I missed Lammas this year. Well, I didn’t miss it, but I meant to post something about it on August 1 or 2, and now I’m a bit late. So this shall be a remembrance of Lammas, which is also known as Lughnasa, or in our modern world “the August bank holiday” in nations that were once part of the British empire, like Australia and Canada.
But what Lammas was and could be again is a First Fruits Festival—a celebration of the time when the harvest really gets rolling. Lughnasa is its Irish name, which comes from the Celtic sun god, Lugh. Lammas is actually the Christian name of the festival, from “Loaf-Mass,” because loaves of bread were baked from the first grain gleaned from the fields around this time.
In its pagan incarnation, it was a jolly Irish wake for Lugh, because the sun begins to get scarce again after the summer solstice. If you remember the old Traffic song “John Barleycorn Must Die,” there’s something of the same theme in it: the first of the grain is milled and baked into a loaf (or fermented and distilled into a cheering beverage). John Barleycorn dies so the people who depend on the grain can live through the winter.

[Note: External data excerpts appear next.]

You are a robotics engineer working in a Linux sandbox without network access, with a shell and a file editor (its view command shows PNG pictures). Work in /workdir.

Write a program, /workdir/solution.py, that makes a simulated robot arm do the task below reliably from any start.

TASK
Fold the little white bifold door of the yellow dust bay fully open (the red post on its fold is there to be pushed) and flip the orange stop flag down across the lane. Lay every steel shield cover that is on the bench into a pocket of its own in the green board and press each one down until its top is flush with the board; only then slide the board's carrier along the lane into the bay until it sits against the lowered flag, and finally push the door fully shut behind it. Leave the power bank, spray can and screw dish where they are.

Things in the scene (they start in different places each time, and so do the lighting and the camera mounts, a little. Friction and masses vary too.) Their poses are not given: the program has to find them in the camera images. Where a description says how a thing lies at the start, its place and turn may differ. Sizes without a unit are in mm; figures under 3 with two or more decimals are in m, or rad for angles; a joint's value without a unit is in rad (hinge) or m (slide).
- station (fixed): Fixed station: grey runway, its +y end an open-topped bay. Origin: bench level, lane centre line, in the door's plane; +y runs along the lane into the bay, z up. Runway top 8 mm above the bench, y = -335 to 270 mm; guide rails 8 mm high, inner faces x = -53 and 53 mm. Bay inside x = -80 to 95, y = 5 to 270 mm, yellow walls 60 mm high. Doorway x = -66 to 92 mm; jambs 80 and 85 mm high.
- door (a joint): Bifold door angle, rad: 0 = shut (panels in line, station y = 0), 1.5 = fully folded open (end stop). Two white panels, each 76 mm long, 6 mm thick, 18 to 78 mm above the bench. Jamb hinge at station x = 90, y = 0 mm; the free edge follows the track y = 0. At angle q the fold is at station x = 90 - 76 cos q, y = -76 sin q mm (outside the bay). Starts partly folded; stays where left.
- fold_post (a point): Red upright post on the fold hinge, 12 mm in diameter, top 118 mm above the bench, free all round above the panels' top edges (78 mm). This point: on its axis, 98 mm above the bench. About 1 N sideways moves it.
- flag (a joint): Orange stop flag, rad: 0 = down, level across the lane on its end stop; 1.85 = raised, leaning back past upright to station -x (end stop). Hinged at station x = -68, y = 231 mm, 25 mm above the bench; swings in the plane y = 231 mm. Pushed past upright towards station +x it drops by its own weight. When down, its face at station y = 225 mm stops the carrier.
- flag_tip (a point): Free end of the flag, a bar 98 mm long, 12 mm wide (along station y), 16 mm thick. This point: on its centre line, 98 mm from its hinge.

So, it’s a holiday with some sad connotations, a time when we begin to say farewell to the warm growing season. But it’s not the end (that’s Samhain, or Hallowe’en, as we call it now) and there's still plenty of warmth and harvest left to come. In fact, it’s the perfect time to think about how to preserve all the goodness of summer fruits and vegetables for winter.
Let’s call it Lammas Week, time to start (if you haven't yet) pickling, canning, preserving, fermenting, blanching, freezing, and otherwise keeping John Barleycorn and his cousins, Tim Tomato and Gina Green Bean and Polly Pepper, all alive in our memories as well as in our freezers and pantries for many, many months to come.